Speaking during the General Assembly’s inter-governmental negotiations on Security Council reform, Pakistan’s Permanent Representative Dr Maleeha Lodhi said that this was another compelling reason for reform of the world body.
“Solemn promises have been broken on not one but several resolutions on Kashmir, and undertakings reneged on,” the Pakistani ambassador said in her statement in the two-day session that began on Thursday.
Urging reform of the Security Council’s working methods, Ambassador Lodhi said that such moves should be aimed at enhancing the transparency, openness and inclusive decision-making in the functioning of the body.
“It goes without saying,” she stressed, “that the majority of member states attribute the non-transparency and exclusive nature of working and decision-making of the council to its permanent members”.

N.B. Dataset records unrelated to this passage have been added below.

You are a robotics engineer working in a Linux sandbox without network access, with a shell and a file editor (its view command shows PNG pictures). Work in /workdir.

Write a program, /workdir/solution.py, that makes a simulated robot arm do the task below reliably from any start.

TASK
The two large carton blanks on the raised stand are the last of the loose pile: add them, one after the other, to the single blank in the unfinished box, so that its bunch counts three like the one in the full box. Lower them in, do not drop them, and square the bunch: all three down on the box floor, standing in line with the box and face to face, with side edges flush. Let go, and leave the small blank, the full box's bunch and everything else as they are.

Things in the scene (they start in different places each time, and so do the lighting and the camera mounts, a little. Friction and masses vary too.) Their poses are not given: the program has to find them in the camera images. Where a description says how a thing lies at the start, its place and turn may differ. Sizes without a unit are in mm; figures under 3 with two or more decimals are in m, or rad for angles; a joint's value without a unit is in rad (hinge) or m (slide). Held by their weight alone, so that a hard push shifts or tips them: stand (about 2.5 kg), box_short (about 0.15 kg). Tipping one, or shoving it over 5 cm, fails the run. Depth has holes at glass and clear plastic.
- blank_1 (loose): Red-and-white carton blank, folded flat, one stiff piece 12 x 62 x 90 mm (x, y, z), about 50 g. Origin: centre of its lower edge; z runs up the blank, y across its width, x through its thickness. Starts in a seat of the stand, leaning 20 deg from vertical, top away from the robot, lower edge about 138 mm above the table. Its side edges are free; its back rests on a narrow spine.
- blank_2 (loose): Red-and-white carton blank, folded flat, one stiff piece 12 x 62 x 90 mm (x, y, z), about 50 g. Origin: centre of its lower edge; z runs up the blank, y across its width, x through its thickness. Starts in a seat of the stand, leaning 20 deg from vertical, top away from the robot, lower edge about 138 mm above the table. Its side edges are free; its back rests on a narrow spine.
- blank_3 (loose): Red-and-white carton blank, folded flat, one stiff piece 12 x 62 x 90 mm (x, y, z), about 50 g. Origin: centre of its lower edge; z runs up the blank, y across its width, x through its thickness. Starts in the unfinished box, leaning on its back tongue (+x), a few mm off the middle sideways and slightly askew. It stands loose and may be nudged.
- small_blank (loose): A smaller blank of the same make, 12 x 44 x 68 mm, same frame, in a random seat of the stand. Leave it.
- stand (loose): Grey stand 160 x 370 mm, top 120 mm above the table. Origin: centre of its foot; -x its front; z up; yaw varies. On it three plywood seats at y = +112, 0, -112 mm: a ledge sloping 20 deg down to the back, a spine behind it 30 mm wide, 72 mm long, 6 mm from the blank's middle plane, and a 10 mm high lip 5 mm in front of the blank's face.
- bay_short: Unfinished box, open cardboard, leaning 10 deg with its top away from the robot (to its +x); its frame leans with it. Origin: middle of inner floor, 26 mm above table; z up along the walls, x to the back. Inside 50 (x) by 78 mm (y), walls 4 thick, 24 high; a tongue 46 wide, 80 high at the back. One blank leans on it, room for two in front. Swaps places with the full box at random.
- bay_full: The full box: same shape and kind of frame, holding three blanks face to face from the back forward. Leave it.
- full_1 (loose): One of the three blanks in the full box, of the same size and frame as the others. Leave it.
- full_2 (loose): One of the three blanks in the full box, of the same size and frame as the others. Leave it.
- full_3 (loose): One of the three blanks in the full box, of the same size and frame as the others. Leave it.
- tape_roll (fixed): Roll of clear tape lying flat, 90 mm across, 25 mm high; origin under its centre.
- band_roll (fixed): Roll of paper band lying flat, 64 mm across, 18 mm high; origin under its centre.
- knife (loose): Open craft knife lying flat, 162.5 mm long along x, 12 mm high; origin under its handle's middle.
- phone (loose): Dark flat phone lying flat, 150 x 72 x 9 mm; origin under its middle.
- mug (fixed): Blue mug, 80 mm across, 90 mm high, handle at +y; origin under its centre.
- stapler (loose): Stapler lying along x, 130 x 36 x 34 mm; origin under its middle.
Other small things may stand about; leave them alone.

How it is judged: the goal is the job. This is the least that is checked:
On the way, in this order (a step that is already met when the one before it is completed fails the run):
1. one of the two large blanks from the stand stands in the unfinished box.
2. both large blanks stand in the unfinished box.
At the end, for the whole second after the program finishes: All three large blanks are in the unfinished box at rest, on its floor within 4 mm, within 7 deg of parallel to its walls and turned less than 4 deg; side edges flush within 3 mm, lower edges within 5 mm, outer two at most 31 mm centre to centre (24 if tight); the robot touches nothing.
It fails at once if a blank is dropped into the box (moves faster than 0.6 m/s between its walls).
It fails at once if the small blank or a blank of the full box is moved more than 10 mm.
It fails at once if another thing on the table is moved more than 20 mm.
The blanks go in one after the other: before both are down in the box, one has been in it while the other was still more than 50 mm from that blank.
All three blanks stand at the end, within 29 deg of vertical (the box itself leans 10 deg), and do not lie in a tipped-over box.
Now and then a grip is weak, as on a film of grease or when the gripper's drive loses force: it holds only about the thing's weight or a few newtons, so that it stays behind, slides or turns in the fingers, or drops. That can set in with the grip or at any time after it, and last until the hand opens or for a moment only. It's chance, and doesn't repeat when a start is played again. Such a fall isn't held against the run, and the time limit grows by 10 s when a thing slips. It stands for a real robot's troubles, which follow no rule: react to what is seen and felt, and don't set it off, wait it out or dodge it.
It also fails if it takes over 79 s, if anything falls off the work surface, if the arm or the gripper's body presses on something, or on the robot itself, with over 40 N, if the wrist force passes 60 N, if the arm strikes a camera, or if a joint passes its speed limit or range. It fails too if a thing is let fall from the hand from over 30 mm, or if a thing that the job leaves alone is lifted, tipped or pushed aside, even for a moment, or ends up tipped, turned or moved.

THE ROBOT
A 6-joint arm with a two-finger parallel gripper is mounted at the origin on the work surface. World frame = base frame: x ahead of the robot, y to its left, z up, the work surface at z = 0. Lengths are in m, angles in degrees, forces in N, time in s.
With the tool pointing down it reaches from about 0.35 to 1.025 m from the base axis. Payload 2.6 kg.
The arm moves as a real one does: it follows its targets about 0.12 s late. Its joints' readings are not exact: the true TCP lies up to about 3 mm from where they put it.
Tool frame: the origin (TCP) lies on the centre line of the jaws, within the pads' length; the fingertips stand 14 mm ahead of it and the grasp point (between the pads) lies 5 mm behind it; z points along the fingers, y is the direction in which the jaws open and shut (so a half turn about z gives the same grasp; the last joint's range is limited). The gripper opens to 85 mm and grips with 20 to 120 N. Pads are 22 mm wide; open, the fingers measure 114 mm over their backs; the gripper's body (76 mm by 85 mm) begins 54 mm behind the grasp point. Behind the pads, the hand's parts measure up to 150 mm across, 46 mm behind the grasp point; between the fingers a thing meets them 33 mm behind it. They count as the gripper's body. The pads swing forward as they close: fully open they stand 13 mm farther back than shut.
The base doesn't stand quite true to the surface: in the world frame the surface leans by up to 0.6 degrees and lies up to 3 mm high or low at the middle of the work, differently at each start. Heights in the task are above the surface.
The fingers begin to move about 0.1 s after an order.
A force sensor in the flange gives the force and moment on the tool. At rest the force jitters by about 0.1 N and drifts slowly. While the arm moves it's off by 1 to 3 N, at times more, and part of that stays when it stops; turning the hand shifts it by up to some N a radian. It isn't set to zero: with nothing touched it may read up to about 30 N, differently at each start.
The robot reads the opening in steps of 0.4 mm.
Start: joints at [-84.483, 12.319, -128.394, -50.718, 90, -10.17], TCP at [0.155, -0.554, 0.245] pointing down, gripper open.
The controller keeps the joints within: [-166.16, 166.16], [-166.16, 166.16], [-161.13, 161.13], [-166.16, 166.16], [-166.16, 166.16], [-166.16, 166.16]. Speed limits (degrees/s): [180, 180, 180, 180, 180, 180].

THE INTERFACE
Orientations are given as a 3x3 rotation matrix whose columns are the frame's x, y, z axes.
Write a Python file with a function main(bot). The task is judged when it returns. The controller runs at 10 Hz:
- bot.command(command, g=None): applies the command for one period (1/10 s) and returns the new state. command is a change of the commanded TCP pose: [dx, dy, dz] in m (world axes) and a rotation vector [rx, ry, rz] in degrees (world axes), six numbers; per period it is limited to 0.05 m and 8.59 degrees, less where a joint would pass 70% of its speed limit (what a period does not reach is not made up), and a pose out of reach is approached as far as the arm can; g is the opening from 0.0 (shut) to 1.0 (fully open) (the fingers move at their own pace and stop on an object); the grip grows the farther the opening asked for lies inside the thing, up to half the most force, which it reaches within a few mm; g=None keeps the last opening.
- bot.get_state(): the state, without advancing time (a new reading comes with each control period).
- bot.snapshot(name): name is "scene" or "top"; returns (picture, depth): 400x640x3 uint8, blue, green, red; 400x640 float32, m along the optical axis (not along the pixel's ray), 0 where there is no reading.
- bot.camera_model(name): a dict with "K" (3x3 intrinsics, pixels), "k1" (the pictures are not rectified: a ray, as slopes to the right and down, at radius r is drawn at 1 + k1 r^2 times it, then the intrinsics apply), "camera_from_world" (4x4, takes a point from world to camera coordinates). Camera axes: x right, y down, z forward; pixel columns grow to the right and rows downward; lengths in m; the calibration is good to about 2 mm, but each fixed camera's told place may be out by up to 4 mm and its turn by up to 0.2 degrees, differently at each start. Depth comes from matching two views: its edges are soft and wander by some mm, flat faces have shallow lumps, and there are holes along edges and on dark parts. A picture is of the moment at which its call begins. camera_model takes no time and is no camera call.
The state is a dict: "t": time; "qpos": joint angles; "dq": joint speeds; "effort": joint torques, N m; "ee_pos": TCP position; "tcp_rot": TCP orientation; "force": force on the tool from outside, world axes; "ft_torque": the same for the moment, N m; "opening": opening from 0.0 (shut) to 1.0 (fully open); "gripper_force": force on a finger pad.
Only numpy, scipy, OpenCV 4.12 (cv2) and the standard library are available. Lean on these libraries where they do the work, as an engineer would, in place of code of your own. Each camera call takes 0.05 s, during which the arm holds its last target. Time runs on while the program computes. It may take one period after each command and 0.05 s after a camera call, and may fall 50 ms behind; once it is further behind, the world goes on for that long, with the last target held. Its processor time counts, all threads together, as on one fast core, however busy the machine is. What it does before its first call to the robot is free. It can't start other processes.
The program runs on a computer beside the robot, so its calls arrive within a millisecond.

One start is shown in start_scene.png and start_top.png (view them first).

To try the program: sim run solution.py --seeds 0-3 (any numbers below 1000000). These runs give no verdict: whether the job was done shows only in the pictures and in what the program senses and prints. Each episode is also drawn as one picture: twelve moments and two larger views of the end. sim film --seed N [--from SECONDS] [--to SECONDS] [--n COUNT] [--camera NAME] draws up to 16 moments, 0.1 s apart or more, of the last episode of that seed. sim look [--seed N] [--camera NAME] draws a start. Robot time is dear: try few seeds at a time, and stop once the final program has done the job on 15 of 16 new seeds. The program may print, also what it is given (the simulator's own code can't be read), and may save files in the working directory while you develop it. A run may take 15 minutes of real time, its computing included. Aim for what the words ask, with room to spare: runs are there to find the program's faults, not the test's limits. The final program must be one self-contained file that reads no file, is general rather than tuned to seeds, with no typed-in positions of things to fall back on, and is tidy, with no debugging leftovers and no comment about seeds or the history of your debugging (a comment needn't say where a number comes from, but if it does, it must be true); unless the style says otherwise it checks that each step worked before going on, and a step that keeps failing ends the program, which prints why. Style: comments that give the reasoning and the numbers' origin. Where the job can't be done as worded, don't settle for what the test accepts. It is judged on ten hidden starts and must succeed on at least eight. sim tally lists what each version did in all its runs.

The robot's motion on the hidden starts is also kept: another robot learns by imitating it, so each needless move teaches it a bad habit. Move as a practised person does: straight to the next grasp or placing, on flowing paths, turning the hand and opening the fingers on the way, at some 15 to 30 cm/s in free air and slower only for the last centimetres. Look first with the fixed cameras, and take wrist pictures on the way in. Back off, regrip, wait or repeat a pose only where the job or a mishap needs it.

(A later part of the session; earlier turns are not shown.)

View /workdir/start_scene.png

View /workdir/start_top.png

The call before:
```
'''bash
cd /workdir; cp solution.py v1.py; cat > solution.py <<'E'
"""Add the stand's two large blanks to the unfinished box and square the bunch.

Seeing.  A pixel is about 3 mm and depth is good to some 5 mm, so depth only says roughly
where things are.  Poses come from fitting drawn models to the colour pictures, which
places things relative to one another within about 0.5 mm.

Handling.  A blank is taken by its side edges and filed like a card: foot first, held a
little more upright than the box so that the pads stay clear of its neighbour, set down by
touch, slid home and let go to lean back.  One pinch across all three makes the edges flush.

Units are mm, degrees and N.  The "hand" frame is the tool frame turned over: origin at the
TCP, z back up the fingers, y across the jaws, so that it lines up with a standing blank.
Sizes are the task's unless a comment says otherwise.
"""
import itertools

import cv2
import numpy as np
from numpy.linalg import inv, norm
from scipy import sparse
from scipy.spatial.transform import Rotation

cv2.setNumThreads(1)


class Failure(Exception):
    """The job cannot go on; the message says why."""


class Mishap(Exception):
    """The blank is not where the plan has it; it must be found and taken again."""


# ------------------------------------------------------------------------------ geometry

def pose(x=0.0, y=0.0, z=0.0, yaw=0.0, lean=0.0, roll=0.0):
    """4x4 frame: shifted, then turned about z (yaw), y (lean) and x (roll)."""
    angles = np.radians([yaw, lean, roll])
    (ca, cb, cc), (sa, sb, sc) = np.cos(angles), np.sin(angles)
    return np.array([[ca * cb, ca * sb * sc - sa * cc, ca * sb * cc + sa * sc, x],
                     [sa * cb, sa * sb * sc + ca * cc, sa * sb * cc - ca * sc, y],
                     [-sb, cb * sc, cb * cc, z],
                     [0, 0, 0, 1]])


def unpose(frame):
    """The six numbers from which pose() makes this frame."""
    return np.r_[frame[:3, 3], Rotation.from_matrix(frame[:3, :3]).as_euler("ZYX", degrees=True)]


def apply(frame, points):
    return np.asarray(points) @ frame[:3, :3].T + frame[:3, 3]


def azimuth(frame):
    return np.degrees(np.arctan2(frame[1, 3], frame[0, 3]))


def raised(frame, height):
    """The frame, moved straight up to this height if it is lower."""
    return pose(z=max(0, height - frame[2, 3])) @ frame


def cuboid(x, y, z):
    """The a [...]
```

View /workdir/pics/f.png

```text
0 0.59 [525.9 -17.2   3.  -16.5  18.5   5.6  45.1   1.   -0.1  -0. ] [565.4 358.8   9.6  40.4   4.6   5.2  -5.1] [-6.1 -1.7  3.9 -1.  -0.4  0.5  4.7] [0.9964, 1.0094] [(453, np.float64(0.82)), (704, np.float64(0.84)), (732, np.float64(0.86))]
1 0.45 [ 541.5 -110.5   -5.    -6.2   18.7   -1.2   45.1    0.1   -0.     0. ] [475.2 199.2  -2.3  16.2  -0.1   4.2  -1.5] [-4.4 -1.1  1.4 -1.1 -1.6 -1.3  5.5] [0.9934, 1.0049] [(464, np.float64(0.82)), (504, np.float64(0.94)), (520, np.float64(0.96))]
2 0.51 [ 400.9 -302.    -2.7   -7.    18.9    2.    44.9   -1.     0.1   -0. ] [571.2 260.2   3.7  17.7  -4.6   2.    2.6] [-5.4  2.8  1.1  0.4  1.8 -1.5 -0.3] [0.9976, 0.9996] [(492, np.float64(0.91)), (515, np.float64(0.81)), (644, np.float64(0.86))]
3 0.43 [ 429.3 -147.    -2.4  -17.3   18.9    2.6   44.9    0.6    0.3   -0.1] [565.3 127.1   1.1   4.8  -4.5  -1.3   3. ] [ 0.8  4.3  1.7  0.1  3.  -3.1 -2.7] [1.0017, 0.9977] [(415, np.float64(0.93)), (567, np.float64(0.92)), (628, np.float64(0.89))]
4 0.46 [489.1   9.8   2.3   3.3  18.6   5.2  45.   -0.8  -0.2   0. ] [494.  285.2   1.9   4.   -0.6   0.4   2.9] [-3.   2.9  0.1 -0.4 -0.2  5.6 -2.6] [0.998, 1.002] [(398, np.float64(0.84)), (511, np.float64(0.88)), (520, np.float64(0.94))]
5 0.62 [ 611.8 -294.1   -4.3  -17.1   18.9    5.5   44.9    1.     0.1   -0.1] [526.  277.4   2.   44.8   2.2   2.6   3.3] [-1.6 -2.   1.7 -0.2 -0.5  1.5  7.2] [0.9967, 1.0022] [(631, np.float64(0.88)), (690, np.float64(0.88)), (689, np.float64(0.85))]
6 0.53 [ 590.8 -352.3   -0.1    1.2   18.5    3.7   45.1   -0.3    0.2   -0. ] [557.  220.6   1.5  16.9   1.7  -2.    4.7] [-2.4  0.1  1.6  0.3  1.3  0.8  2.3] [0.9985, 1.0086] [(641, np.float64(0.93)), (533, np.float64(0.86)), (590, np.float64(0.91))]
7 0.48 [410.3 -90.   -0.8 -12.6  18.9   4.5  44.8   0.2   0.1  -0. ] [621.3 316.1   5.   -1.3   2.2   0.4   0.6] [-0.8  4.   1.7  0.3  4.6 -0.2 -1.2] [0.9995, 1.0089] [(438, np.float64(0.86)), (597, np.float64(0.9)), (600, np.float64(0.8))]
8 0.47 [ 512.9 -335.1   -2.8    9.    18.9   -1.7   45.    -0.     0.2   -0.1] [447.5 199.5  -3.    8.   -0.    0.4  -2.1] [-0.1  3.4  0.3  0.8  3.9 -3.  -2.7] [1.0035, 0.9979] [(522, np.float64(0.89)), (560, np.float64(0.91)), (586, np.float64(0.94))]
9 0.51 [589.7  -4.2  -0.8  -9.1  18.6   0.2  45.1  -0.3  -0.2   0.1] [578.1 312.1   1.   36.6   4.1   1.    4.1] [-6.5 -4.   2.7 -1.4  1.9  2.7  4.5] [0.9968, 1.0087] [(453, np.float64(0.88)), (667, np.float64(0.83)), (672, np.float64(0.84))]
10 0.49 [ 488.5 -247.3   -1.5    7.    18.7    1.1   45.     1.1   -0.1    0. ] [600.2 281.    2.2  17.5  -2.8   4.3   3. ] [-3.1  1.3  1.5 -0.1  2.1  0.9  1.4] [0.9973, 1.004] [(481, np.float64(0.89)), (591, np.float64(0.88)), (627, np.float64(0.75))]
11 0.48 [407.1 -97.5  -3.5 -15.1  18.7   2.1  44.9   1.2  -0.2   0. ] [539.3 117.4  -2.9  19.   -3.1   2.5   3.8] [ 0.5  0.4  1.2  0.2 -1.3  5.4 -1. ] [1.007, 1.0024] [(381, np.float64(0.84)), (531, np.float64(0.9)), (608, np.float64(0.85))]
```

Referring to Pakistan’s experience, having served seven times as a non-permanent member of the Security Council, Dr Lodhi said that the elected members had done more to reinvigorate the working methods of the council. “Therefore, an expansion in the council in the permanent category could imperil those gains”.
Stressing that the ideal of a more transparent and open council should not be mortgaged to the narrow interests of a few countries, the Pakistani ambassador maintained that aspirants for permanent status in the council would fail to prioritise collective good over individual interest.
“We know only too well that permanent members of the council jealously guard their domain. There is no reason to believe that any new permanent members would act otherwise,” she said. “True representation is inherently linked to active and continuous accountability, and any measure of effectiveness is contingent on redressing the council’s existing dysfunctionalities, and not reinforcing them,” she added.
“We, therefore, need to increase, not diminish, the ratio of non-permanent to permanent members”, she stressed. She underscored that the best way to ensure a responsible and accountable council would be to strengthen the role and authority of the General Assembly in determining its representation in the council.
“If elections and accountability are fundamental to our governments, parliaments, regional and international bodies and multilateral institutions”, she asked, “Why should the Security Council be an exception to this?”
Ambassador Lodhi emphasised that the so-called “quick-fix” solutions that aimed to address substantive issues of Security Council reform without finding common ground would be counter-productive. “The reform process is too important to be reduced to procedural shortcuts.”
Pakistan, she reiterated, would continue to seek a comprehensive reform of the Security Council to turn it into a more democratic, representative, accountable, transparent and efficient body. “This is an ideal that we all espouse. This is also an ideal that will make the UN ‘fit for purpose’ to confront the challenges of tomorrow,” she added.